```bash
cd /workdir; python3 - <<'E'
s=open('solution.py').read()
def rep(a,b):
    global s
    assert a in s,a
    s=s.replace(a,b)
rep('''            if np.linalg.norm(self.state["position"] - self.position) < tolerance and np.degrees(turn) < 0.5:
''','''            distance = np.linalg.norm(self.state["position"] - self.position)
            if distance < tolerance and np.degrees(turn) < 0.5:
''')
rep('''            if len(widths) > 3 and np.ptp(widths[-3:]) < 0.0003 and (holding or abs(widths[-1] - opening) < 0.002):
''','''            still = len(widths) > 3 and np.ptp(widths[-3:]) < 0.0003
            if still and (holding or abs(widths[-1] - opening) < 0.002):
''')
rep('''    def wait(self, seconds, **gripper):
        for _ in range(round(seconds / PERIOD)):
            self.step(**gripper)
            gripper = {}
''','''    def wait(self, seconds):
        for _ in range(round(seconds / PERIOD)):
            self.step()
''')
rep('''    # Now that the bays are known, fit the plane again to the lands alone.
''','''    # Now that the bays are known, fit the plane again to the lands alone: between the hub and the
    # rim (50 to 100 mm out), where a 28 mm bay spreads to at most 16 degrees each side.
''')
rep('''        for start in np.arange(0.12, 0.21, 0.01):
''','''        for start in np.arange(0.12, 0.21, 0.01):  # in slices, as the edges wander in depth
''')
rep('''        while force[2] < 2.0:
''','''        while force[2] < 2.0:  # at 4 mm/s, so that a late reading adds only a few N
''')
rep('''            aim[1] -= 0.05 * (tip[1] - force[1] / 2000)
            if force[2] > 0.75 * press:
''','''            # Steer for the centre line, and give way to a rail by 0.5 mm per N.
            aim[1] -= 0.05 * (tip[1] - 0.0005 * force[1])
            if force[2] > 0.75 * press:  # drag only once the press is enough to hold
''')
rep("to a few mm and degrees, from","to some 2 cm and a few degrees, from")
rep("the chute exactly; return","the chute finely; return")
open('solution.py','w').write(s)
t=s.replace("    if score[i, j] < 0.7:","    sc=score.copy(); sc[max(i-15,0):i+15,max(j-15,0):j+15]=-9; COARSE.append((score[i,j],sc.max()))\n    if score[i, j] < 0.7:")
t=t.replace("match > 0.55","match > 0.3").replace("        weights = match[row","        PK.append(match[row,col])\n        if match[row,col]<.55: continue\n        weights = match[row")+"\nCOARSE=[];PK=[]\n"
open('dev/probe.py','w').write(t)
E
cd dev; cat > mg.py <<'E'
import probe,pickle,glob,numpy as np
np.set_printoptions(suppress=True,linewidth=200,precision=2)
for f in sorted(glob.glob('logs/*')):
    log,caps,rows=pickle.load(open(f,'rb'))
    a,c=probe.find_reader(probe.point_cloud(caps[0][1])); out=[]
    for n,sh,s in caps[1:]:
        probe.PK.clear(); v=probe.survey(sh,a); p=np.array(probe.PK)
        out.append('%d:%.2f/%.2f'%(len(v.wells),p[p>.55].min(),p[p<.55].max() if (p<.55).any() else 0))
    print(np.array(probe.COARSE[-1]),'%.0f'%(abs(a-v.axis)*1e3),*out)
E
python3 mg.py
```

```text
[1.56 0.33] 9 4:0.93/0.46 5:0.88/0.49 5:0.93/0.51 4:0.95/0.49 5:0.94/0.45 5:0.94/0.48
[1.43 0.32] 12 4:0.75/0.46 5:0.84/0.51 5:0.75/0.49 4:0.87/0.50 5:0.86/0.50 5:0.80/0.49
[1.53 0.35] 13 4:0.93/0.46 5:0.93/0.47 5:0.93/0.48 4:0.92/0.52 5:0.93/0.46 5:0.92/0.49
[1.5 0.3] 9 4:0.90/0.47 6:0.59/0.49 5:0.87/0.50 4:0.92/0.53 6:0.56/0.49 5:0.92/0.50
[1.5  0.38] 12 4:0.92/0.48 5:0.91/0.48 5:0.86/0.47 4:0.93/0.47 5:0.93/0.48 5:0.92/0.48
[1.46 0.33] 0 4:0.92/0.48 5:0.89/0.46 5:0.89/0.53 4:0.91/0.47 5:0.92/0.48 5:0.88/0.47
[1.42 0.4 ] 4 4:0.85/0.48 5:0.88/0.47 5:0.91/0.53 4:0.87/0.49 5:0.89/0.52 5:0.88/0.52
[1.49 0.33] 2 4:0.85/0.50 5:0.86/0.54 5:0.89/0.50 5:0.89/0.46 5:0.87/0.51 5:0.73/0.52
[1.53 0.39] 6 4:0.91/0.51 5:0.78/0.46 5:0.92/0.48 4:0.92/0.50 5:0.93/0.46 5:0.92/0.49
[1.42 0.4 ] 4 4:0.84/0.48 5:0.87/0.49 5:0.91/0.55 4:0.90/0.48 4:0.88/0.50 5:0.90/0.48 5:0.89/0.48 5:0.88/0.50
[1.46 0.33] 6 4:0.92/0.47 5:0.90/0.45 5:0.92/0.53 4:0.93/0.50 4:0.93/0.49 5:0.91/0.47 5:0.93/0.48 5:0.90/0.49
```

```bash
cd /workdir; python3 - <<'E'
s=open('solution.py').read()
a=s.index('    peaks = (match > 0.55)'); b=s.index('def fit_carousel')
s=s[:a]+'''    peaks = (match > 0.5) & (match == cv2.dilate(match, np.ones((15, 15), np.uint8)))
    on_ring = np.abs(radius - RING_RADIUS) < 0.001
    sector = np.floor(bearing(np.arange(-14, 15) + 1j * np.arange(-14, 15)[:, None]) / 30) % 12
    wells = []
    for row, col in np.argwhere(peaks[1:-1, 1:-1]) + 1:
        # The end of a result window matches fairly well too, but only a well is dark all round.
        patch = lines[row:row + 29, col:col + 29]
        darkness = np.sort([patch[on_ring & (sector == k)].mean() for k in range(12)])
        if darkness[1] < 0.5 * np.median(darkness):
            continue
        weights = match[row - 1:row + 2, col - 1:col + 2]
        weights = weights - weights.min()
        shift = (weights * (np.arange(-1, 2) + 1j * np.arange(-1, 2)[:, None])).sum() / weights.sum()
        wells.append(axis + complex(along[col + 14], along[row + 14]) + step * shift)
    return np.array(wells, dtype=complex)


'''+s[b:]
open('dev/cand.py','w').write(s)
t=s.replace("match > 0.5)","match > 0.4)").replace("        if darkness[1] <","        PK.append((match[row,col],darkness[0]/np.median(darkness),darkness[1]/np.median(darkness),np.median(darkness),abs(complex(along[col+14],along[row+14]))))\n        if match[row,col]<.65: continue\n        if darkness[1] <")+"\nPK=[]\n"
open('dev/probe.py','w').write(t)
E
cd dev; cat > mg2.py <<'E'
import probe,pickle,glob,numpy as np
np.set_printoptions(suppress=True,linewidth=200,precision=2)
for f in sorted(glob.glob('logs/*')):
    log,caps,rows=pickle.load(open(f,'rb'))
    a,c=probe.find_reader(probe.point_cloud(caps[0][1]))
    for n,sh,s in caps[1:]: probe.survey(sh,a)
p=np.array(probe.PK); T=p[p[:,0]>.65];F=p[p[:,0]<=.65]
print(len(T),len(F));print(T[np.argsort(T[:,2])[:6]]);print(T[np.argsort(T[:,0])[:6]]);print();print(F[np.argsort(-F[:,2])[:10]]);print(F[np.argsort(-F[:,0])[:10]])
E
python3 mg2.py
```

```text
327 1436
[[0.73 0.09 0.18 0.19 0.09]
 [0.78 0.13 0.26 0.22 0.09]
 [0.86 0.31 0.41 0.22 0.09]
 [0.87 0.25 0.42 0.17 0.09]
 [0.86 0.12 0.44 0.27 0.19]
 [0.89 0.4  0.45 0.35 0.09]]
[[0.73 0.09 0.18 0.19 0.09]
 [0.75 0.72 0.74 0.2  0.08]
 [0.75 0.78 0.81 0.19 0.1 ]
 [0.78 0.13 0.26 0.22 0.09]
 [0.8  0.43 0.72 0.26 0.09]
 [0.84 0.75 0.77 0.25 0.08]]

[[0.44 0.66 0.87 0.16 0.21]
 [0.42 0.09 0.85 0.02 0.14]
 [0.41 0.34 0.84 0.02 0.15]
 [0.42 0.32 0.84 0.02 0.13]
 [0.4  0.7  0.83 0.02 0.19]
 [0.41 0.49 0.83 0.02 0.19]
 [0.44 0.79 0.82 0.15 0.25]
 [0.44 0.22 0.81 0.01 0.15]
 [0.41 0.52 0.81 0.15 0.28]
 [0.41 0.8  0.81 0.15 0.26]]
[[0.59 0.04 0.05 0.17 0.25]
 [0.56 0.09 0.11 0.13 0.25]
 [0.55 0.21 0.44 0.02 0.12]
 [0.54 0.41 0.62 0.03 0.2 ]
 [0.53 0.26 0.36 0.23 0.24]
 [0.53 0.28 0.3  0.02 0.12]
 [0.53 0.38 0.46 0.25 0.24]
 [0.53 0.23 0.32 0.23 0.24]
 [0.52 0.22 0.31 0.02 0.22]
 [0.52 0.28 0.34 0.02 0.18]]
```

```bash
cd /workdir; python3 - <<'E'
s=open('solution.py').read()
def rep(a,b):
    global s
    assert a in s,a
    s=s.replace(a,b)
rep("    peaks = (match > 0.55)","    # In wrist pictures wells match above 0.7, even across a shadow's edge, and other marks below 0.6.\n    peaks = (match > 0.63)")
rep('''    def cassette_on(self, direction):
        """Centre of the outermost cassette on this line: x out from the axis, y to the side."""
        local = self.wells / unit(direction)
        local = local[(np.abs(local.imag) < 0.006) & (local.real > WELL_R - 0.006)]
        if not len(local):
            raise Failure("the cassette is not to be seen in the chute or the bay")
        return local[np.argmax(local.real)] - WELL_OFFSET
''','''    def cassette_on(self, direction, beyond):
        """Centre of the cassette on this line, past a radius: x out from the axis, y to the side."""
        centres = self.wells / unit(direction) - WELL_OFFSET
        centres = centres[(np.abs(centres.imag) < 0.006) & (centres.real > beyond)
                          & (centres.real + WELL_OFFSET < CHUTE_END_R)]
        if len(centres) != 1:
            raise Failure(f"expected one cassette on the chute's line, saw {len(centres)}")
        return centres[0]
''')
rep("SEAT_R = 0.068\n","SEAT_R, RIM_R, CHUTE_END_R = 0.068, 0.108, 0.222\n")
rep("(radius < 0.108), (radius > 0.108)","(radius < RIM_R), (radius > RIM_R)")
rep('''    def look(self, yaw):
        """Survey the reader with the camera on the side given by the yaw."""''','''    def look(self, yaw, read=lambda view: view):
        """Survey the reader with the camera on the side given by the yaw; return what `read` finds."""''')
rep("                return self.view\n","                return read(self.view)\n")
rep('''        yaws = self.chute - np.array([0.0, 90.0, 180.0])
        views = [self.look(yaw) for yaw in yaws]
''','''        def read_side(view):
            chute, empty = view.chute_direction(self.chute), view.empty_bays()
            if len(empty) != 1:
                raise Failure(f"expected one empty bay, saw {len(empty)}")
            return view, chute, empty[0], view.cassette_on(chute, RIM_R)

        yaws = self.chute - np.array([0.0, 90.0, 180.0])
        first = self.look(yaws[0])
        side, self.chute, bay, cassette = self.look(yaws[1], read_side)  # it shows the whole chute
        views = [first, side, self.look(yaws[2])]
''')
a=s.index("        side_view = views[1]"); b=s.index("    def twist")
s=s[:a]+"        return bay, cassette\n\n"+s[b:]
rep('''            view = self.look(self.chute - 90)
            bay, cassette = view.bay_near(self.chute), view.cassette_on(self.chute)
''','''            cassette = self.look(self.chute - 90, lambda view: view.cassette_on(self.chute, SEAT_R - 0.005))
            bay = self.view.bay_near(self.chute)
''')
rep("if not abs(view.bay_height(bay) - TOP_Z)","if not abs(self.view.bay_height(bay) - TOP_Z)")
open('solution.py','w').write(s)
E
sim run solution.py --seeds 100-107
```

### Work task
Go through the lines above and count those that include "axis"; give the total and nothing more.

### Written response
4